Economic growth has definitely led to an increase in the average happiness index of developing nations [1] but simultaneously, the rapid rise of social media has also played its part in a higher rate of depression and anxiety patients throughout the world [2]. Social Media was meant to connect lives and bring people closer but lately, it has been having the opposite effect. Having thousands of social media followers whereas, in reality, you hang out with only a bunch of chosen friends. Showing off your lifestyle via daily posts & updates is the new trend. Someone living a low-key life is labelled as an introvert. This constant comparison between the two lifestyles triggers social anxiety leading to depression. Some value privacy while others love being the prime focus. Either of those factions hasn’t got the right to judge or be opinionated about the other one. What I want to convey is that maybe instead of being sad or envious of those posts by your friends, try being happy for them, realise that they are proud of something they’re posting about having worked hard for it or perhaps they just want to share their happiness. Instead of assuming your friend is up to no good because they are inactive on social media, you should rather acknowledge and respect their discreet lifestyle, maybe try to know them better by personal bonding. It’s high time we stopped rivalling our lifestyle with someone else’s.

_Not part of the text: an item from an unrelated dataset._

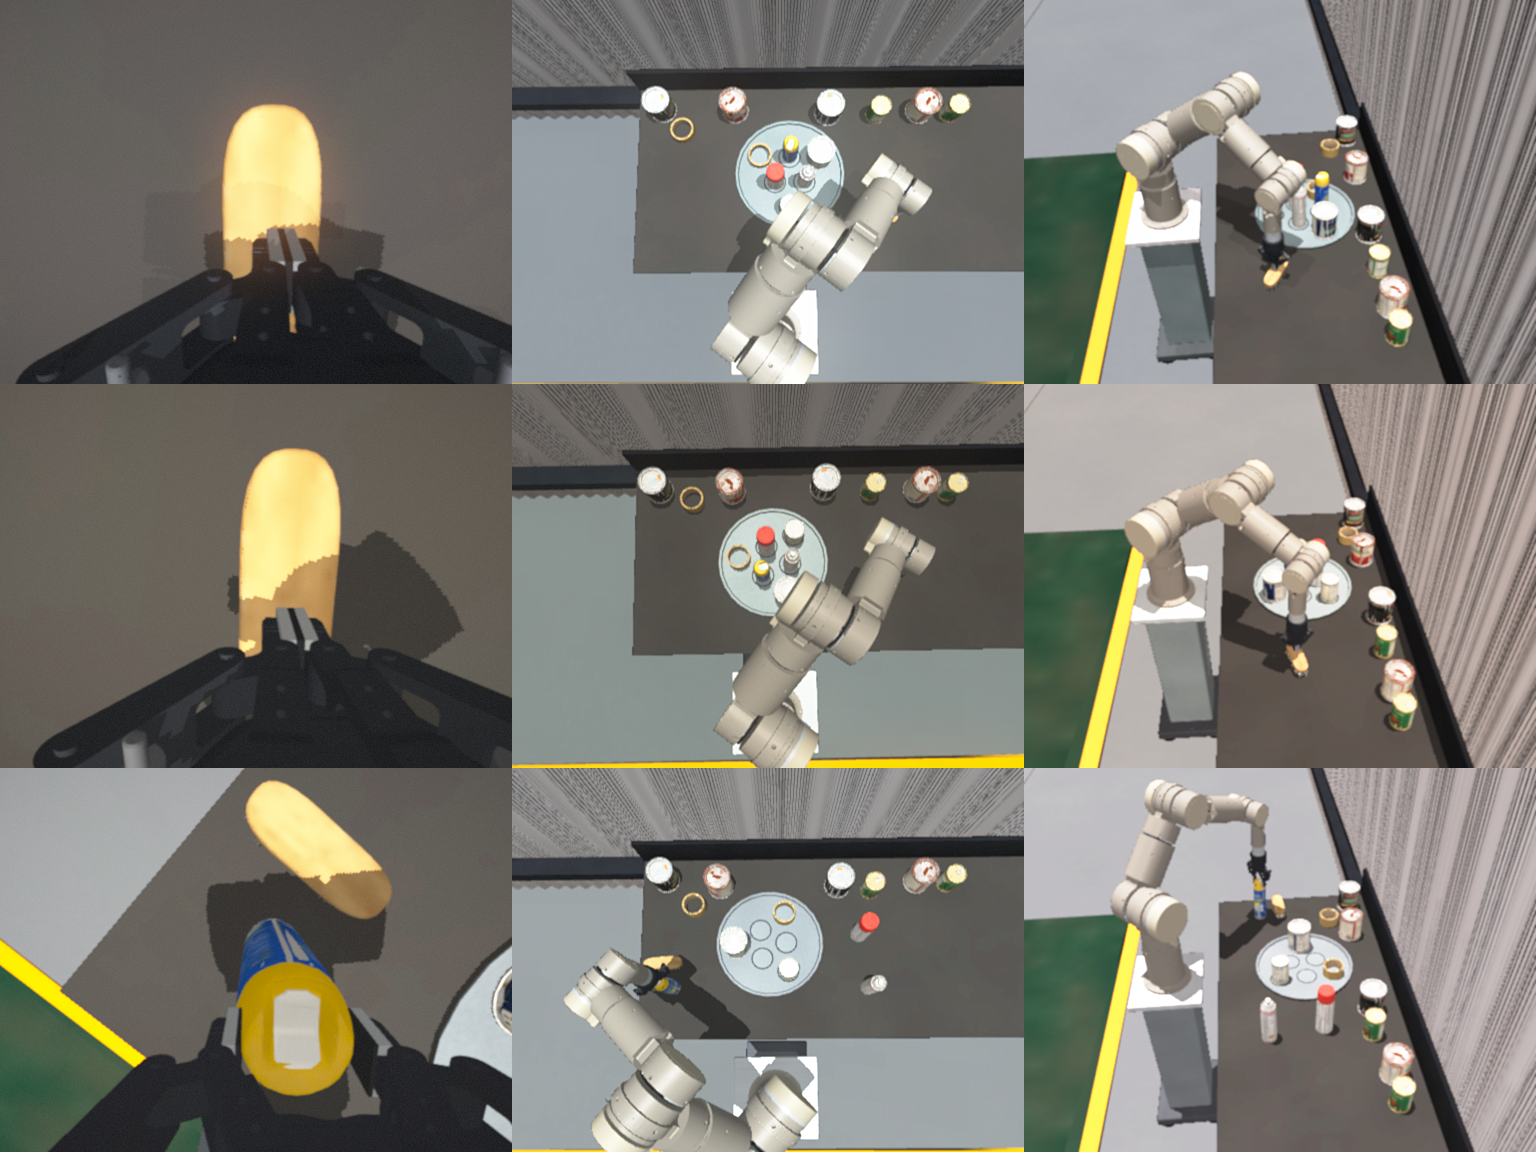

As Carrie Snow says, ‘Technology brings you great gifts with one hand, and it stabs you in the back with the other’. If well used, technology can help solve most of our problems. It has always been a tool intended to upgrade yourself, do not allow it to become a dictator of your lives. There needn’t necessarily exist a symbiotic relationship between your happiness and technology. The expensive block of circuits in your palms that you are using to read this article right now is a supercomputer when compared to the technology used to put a man on the moon decades ago. Use it carefully and responsibly, as a medium to enrich your life, do not let it consume your soul and rot away your brain with cheap junk.

Technology is nothing. What’s important is that you have a faith in people, that they’re basically good and smart, and if you give them tools, they’ll do wonderful things with them.